The updated stakeholder plan is compatible with the Governments new maximum stakeholder charge of 1.5 per cent, which came into effect on April 6.
The fund range available on this plan is restricted to 20 Friends Provident funds, whereas the individual personal pension offers a wider range that includes multi-manager funds and externally managed funds from companies such as Fidelity, Gartmore and New Star.
Both plans offer a choice of three lifestyle investment options cautious, balanced and speculative.
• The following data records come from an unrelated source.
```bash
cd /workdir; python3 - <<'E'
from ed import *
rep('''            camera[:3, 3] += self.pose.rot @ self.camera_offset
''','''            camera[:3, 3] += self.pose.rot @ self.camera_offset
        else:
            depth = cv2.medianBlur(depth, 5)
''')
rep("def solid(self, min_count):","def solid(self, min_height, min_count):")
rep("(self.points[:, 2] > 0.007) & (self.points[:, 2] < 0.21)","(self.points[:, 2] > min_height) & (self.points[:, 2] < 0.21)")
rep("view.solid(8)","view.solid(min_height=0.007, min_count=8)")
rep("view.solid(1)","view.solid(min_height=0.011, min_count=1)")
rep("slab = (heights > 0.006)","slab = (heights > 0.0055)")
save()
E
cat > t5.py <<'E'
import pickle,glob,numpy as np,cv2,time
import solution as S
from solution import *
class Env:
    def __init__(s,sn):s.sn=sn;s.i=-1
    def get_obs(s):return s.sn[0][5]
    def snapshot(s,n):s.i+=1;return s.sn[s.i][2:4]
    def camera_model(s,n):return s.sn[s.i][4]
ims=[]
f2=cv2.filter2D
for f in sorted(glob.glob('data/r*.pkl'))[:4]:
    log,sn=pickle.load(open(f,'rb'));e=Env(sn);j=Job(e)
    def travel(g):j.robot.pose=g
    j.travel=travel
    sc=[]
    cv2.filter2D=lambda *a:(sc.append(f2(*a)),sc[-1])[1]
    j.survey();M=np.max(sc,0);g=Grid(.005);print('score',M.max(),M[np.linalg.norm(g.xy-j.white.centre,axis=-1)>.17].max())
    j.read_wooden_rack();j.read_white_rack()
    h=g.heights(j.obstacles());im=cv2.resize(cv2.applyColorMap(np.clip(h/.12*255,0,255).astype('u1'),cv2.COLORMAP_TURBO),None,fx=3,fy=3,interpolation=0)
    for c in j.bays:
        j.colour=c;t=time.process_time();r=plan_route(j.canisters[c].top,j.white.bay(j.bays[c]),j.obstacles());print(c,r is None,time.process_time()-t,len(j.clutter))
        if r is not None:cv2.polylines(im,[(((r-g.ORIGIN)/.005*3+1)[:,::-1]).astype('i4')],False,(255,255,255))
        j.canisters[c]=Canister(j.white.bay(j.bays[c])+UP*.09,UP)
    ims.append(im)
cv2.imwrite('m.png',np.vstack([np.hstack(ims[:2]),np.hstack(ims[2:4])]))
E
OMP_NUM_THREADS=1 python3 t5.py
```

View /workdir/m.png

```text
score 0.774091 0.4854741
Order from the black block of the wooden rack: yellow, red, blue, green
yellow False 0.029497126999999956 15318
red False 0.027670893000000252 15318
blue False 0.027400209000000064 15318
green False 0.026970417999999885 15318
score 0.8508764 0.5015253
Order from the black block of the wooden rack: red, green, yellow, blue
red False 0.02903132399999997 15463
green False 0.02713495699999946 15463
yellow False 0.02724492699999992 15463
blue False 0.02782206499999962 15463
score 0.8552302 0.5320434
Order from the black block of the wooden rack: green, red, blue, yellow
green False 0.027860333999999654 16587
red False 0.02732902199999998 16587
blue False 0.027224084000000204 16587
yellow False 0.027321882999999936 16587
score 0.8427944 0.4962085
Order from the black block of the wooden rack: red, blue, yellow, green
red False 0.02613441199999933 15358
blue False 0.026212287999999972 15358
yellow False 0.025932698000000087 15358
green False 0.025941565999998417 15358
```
These have a 10-year, five-year and three-year strategy respectively and work by gradually switching money away from the clients chosen investment funds into the cash fund or annuity protector fund as retirement approaches.
The plans also have options allowing a client contract out, transfer their existing pension fund to Friends Provident, save into a pension on behalf of a child and invest their share of a pension after a divorce settlement.
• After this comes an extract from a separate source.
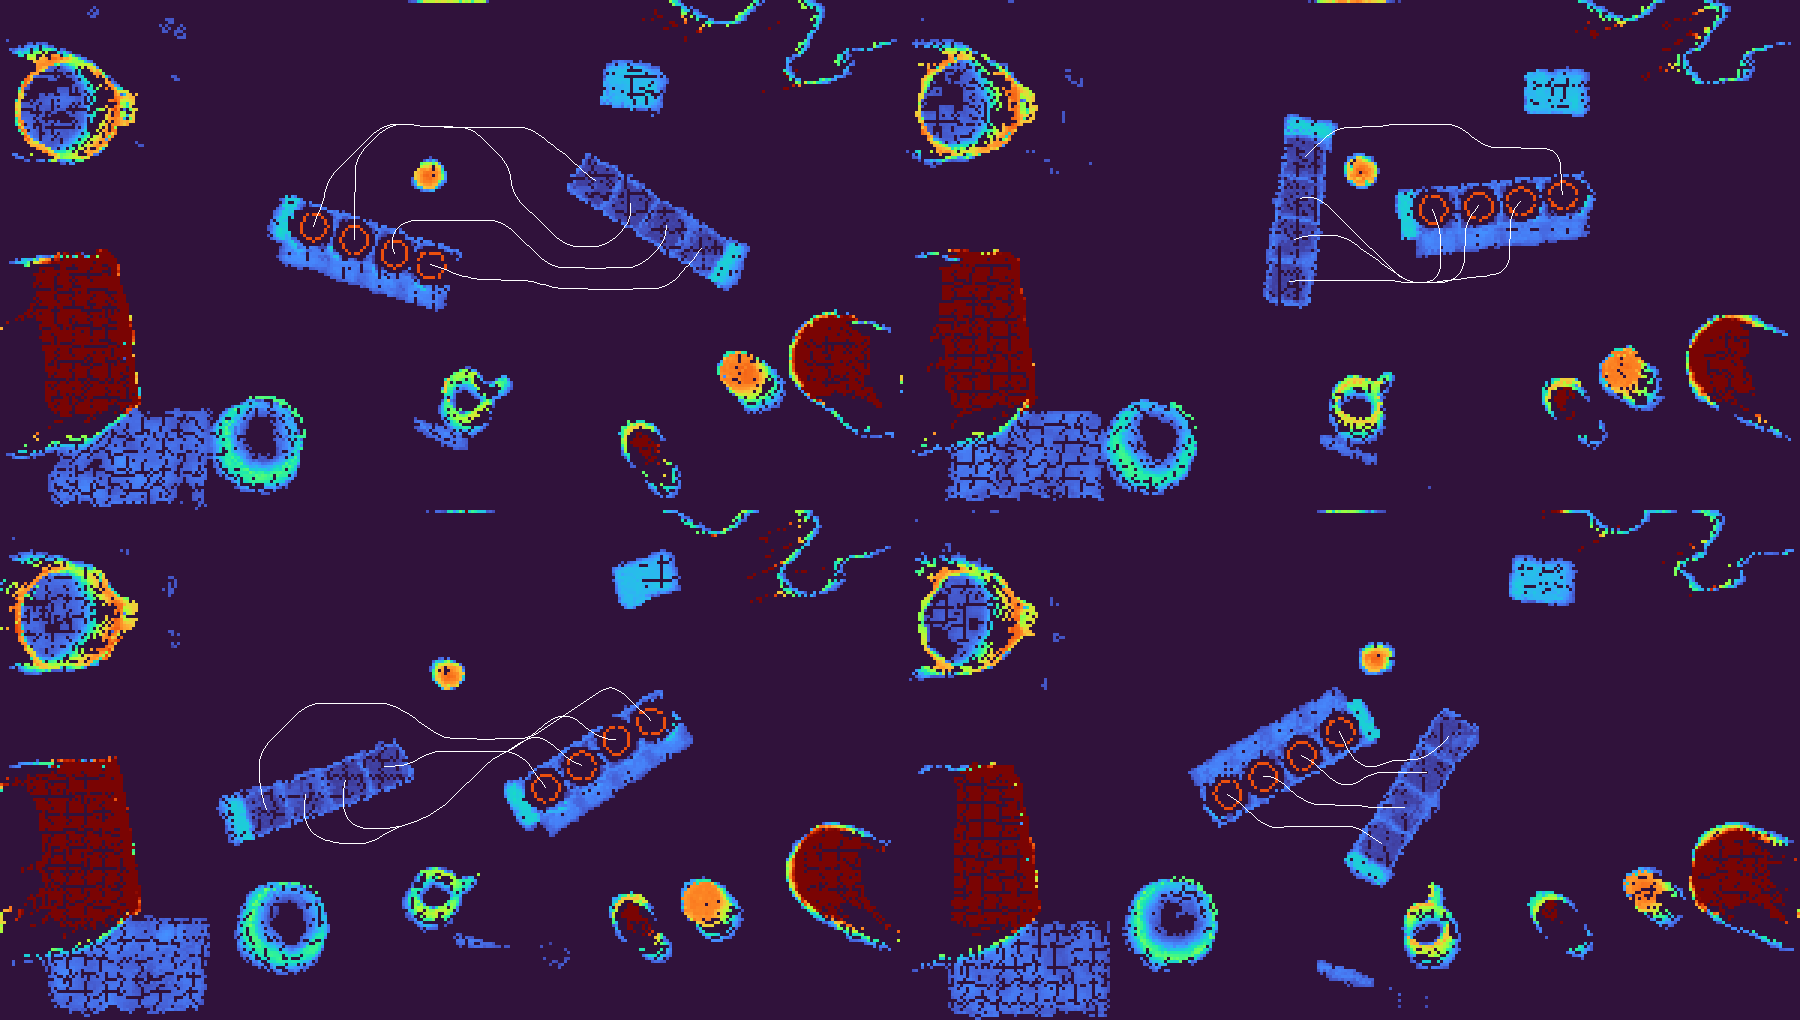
Friends Provident will make a basic annual management charge of 1.5 per cnet in the first 10 years, which reduces to a maximim of 1 per cent thereafter. Individual pension policyholders who choose multi-manager and external funds will pay additional charges. However, providing the total value of the clients pension fund is at least 20,000, the annual management charge will be reduced by between 0.1 per cent and 0.25 per cent. Commission sacrifice will also reduce the annual management charge.
A useful feature of the range is the flexible commission options available to IFAs. This makes it easier for advisers to tailor their remuneration to reflect the work they have put in, which was difficult to do in the one per cent world. However, while advisers may feel the individual personal pension has adequate fund links, a lack of even a limited number of external fund links may make the stakeholder plan unattractive.